The dustbinmen who collect the black rubbish bags from the front of our house aren’t, bless ‘em, the brightest of God’s creatures. You wouldn’t expect them to be. It’s obviously a job where brawn is more important than brains, and they’re normally a cheerful lot.
But their lack of mental acuity occasionally leads to unpleasantness. (The same phenomenon was observable when John Prescott was in power.)
Our road has a sharp bend in it, which makes it awkward for trucks to get round easily: in fact many are forced to back up and take another route.
The lorry the council provides for collecting black bags is too big for our road, if all the parking spaces are full (which they invariably are on a Monday morning). Up to eighteen months ago, the dustbinmen used to go through a tedious weekly pantomime. When their lorry got stuck, one of them would honk their horn for five minutes while the other two would ring every doorbell in sight, hunting down the owner of the car that was blocking their passage (if only!). As it’s impossible to tell in advance which car will cause a problem – they approach the bend from a variety of angles (their driving skills appear to be limited) – I have had to move my car on several occasions, with, believe it or not, good grace.
Then, one day, they decided to get tough.
After I’d moved my car, they still couldn’t get through – yet another car needed to be shifted, and the owner evidently didn’t want to get out of bed at 8.30 in the morning. Fair enough: as their car was legally parked, that was up to them. When she finally did appear – the problem had been solved - she was subjected to a volley of profane abuse from the largest of the refuse collection team, an Ulsterman (No Surrender!).
I told him not to be so rude to what were, in effect, his employers. He countered that he could have all of our cars towed away and have us prosecuted for delaying them. And that if we kept parking in our legally-sanctioned parking bays, the council would make us leave our rubbish at the end of the road rather than in front of our houses.
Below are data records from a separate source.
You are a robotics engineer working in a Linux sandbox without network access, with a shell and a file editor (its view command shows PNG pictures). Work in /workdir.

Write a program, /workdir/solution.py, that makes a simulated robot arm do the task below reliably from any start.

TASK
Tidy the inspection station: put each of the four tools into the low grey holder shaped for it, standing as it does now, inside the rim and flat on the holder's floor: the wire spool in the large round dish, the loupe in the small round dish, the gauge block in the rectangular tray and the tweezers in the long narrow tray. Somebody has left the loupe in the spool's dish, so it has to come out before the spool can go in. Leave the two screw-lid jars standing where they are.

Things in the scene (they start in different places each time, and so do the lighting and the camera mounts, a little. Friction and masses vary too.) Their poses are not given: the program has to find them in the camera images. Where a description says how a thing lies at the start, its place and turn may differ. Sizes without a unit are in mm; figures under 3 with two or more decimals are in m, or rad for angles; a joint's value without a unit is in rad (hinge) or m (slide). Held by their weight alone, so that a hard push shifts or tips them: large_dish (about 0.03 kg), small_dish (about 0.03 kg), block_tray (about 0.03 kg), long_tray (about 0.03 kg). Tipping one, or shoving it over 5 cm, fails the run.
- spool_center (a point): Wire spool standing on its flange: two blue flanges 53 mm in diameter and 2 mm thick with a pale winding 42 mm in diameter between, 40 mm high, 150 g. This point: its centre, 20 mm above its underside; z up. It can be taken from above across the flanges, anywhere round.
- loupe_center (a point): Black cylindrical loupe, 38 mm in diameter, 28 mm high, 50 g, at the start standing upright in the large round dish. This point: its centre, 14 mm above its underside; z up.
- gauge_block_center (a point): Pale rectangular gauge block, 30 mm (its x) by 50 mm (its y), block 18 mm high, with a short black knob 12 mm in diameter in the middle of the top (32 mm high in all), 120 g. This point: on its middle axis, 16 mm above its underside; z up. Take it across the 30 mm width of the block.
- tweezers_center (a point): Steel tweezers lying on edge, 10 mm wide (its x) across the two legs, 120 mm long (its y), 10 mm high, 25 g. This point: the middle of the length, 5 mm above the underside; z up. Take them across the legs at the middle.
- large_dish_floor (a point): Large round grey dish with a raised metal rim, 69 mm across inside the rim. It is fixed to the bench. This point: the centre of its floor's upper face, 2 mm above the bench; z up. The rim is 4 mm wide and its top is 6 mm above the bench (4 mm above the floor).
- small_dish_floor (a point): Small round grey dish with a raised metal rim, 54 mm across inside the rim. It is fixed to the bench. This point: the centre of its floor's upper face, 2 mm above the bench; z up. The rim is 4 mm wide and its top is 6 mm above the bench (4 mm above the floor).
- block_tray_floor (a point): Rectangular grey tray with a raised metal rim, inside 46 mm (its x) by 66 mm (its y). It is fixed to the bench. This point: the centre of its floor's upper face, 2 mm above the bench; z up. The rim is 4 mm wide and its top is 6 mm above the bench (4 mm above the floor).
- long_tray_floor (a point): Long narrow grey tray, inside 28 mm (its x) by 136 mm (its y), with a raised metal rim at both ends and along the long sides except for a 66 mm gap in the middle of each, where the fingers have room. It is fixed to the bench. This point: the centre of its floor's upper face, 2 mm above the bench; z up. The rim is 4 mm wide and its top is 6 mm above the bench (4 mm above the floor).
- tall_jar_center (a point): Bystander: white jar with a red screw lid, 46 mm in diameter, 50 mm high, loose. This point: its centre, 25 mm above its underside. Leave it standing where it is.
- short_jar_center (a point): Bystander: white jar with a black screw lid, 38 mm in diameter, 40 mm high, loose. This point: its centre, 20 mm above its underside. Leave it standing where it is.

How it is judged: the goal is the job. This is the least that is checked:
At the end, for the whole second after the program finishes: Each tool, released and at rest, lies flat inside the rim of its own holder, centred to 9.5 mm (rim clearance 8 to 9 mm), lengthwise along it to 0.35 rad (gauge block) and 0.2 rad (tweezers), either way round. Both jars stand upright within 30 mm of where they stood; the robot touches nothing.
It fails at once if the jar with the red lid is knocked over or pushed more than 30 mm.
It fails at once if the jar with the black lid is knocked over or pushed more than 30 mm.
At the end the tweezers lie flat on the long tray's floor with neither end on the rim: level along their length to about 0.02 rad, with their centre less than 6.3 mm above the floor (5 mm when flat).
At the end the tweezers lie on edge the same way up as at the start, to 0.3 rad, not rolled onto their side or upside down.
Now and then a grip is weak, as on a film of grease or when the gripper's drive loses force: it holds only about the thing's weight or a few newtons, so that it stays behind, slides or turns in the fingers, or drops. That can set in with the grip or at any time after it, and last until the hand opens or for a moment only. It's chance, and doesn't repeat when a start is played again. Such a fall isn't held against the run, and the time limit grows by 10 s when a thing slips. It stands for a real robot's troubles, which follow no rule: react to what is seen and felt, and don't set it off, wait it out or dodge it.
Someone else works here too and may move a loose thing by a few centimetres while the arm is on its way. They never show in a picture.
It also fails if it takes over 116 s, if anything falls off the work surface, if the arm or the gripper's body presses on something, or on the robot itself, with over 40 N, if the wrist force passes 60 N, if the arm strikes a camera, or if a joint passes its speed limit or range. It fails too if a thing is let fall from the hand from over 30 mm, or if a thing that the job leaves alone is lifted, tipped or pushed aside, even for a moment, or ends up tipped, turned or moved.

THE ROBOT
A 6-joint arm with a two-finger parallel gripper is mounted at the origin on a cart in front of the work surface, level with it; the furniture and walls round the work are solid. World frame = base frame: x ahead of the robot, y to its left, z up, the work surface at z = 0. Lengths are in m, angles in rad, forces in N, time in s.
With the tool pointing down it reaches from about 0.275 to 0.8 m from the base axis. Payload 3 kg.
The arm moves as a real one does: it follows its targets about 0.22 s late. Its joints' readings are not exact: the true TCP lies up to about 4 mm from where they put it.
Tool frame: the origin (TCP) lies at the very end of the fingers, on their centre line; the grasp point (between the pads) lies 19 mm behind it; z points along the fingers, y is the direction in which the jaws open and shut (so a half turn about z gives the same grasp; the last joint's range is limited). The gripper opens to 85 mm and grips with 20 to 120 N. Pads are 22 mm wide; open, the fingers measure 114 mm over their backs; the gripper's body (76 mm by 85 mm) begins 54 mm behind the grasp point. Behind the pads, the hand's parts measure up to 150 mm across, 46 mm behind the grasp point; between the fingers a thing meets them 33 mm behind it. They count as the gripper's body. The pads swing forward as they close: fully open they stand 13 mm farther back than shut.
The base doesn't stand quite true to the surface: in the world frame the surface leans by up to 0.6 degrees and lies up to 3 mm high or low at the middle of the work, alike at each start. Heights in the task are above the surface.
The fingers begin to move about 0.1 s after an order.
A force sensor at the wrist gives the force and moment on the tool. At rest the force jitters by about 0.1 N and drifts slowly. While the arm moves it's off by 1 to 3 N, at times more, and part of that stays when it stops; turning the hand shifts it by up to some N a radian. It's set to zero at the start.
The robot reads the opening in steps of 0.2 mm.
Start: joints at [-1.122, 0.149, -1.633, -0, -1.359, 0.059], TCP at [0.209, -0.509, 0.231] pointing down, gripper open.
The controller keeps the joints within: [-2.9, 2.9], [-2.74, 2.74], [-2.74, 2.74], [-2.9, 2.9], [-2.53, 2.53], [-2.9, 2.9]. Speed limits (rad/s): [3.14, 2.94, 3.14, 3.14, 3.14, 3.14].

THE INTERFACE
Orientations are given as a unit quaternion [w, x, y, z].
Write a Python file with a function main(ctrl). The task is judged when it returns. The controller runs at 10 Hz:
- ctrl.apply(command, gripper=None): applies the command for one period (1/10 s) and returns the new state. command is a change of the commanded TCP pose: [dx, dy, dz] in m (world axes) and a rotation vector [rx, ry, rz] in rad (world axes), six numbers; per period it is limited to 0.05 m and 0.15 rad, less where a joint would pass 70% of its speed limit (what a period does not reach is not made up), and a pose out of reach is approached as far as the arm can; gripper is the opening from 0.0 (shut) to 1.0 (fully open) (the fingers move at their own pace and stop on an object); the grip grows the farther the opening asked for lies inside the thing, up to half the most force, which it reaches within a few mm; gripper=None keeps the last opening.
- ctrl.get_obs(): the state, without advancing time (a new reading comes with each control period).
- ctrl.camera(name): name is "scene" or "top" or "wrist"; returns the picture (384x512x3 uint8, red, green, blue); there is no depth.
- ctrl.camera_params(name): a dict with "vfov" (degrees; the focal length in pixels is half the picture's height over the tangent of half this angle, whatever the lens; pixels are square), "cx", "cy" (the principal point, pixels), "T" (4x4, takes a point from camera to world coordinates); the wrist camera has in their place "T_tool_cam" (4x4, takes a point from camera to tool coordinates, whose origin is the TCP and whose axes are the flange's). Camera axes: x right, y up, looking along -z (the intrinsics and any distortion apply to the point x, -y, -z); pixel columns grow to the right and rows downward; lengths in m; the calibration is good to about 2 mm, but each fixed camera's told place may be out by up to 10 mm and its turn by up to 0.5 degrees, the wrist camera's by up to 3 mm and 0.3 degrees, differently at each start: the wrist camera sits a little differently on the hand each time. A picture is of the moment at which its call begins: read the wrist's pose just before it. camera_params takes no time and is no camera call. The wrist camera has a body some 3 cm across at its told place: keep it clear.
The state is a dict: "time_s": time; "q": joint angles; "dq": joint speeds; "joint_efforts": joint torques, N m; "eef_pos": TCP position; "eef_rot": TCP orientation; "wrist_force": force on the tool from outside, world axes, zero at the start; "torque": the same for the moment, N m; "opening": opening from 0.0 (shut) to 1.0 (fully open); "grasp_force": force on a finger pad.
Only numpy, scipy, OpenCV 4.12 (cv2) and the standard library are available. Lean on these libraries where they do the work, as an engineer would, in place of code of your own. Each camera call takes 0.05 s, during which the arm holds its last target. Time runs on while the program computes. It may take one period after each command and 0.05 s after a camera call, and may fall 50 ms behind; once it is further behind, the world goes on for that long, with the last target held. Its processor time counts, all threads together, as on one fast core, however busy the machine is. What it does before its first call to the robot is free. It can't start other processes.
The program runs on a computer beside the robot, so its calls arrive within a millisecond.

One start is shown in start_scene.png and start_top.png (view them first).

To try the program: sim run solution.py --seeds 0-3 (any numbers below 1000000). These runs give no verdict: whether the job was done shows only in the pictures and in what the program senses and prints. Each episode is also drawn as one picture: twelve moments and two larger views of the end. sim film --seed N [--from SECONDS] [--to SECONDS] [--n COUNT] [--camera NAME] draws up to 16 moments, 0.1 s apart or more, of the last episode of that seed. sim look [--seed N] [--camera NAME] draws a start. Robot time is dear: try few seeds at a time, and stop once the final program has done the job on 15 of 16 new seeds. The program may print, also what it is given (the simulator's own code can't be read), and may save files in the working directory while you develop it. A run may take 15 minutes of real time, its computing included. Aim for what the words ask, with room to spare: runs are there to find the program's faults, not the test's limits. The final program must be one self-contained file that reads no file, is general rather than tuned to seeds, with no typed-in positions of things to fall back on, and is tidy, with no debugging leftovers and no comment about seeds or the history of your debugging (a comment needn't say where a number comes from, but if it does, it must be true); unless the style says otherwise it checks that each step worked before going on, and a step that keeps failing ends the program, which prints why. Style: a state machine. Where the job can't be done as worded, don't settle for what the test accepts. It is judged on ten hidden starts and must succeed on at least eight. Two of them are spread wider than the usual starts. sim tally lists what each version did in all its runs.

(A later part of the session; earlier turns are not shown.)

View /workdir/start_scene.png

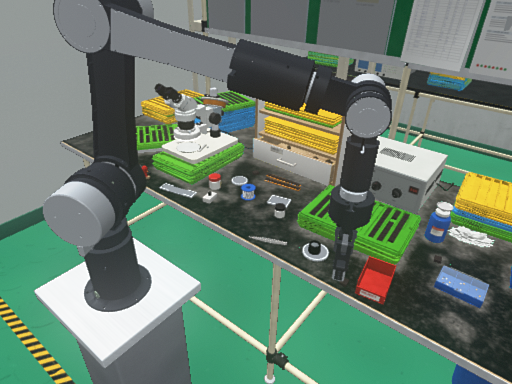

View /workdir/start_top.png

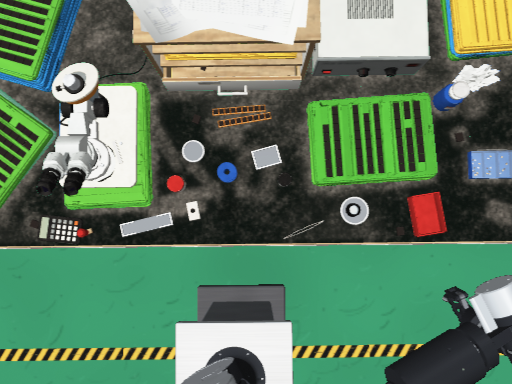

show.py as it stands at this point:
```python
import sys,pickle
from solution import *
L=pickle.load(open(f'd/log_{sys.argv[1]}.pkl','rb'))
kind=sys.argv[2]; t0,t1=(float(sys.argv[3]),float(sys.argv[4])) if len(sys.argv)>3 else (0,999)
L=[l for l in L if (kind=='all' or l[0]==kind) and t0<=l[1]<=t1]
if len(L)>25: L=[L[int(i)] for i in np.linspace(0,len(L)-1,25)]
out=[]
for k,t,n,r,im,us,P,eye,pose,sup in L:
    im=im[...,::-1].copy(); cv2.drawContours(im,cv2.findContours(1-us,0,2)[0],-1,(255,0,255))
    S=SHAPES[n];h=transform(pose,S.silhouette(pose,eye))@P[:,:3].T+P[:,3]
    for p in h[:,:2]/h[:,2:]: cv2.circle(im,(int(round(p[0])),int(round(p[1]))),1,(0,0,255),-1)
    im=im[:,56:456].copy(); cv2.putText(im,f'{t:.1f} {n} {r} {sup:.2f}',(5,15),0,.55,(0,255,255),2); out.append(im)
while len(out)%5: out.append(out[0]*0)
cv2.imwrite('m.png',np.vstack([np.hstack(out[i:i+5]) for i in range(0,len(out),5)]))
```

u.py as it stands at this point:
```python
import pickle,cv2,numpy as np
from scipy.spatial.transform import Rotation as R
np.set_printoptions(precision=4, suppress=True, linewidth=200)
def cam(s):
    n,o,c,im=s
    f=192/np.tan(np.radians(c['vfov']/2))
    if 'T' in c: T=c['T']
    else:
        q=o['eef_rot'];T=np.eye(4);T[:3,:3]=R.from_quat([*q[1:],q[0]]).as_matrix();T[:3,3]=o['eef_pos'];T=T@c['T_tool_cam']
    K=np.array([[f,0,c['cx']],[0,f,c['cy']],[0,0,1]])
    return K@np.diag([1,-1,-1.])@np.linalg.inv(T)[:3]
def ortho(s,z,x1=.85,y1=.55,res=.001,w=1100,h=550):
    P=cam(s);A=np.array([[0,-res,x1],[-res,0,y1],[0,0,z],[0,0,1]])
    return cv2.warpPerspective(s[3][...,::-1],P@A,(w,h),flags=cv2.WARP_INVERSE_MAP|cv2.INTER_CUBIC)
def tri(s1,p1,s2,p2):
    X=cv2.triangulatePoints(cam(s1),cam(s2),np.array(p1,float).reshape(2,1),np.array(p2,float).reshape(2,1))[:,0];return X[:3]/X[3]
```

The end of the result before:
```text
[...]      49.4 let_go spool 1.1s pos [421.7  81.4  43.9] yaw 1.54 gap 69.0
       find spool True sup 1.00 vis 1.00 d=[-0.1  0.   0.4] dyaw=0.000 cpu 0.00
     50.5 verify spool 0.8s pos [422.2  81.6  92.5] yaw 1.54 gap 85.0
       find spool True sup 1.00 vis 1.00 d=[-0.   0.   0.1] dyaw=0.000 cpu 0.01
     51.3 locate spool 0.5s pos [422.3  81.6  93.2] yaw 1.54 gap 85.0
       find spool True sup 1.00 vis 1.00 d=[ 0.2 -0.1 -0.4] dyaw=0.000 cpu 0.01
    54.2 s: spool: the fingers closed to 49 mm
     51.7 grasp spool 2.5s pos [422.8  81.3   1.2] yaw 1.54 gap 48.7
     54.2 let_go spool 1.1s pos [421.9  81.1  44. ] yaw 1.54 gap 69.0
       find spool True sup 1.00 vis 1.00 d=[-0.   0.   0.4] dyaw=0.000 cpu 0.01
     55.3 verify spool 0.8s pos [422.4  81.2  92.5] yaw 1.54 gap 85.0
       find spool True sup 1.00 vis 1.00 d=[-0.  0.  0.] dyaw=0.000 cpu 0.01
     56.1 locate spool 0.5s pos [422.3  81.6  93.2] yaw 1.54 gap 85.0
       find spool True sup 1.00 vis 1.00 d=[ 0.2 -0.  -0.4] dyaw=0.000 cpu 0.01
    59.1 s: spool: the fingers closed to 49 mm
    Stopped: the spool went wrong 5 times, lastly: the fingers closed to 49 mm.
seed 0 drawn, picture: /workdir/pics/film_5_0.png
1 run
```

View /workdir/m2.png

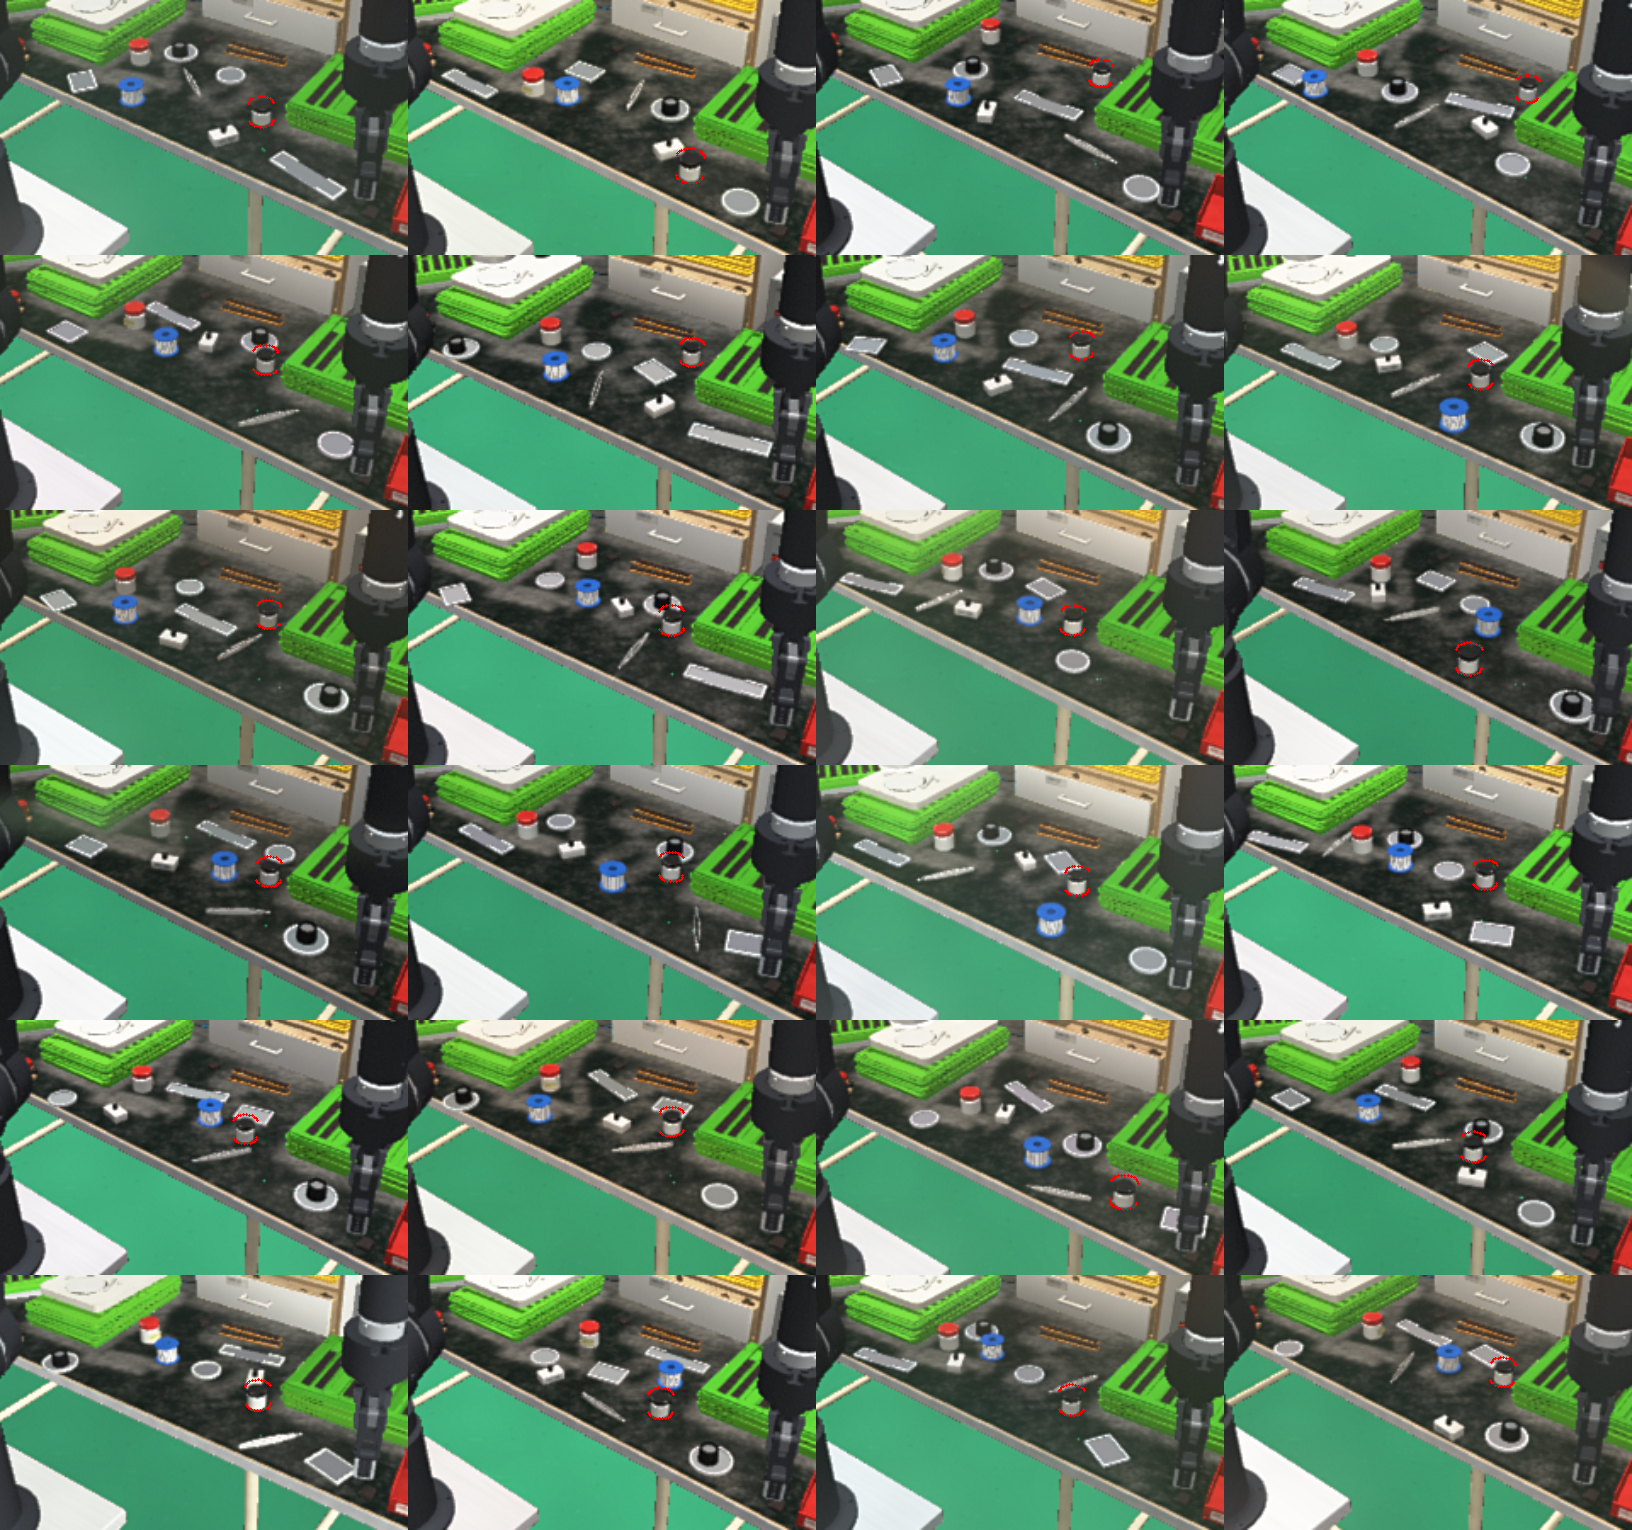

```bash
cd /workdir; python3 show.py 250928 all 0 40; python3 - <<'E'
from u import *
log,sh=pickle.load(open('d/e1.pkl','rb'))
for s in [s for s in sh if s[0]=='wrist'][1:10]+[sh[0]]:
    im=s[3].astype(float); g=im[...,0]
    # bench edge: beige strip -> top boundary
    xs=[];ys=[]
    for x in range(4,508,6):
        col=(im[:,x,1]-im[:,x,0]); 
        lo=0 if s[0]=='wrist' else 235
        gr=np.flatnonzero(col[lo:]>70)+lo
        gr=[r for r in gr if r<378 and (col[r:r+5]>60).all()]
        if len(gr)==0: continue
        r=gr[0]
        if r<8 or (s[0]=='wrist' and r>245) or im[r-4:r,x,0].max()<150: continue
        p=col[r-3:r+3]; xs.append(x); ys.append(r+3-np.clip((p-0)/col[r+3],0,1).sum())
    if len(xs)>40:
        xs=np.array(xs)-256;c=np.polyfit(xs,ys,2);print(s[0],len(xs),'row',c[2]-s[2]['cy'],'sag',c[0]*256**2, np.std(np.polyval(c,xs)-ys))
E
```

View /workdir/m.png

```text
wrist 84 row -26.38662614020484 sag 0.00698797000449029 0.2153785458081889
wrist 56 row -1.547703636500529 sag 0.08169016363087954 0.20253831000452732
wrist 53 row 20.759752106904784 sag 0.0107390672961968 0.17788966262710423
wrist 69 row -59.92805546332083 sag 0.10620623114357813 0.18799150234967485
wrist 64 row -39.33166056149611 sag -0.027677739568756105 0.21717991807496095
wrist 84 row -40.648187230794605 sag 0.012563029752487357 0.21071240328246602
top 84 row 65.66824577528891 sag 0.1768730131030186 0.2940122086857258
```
I made some obvious points in reply.
First, that if they turned up an hour later, most of the cars would be gone, and they’d have a better chance of getting through. Second, that a Conservative council probably wouldn’t sanction towing away cars whose owners had paid a fee – to the council – for the right to park where they were parked. Third, that it wasn’t our job to be on call to help out council employees – council employees were paid to serve rate-payers, not the other way round. Fourth, shouting obscenities at your employer – even in modern Britain – wasn’t really the done thing, and we residents were his employers. Fifth, that we paid the council a lot of money to collect our rubbish from the front of our house on a weekly basis – but how they did it was entirely up to them, as long as it didn’t unduly inconvenience us. Finally, I told him that we were getting bored by his loutish behaviour and suggested he take the matter up with his bosses – or I certainly would.
This was all received as enthusiastically as you might expect, and I fully expected the entrance to our house to be strewn with litter the following week. But it wasn’t. Instead, they stopped trying to get the lorry round the impossible bend and simply backed it up to the main road, zipped round the corner, and repeated the manoeuvre in the second half of the street.
This morning, though, they decided to return to the old ways that had served them so well in the past. There were several minutes of horn-honking. When I looked out of the window, dustbinmen were stomping up and down the road, ready to pounce on anyone opening their door - which, unsurprisingly, no one was doing. All the cars were legally parked. “Is this your car?” one of them mouthed at me through the window. I mouthed a suitably unhelpful reply before returning to my cornflakes.
Even allowing for stupidity, what had got into them?
Chelsea fans, maddened by their team’s defeat by Spurs at the weekend? Conservative supporters upset by the surge in support for Nick Clegg following last week’s leaders’ debate? Had their holiday plans been disrupted by the ridiculous European no-fly zone?
God knows. But when faced with such bovine idiocy, such a commitment to being outraged and thwarted, such relish for a pointless, unwinnable battle, such a fierce longing for victimhood, one begins to understand the nature of conflict in the Middle East and Northern Ireland and a host of other hot-spots.
Being a genuine victim must be horrible. But being a pretend victim is fun, because there’s no genuine suffering involved, you can bask in an intoxicating bath of self-pity, and you give yourself a perfect excuse to behave badly. I’ve been there. We all have.
Let’s hope the cruelly thwarted horn-honker’s football team wins next weekend, so we can all enjoy a pleasant start to the week.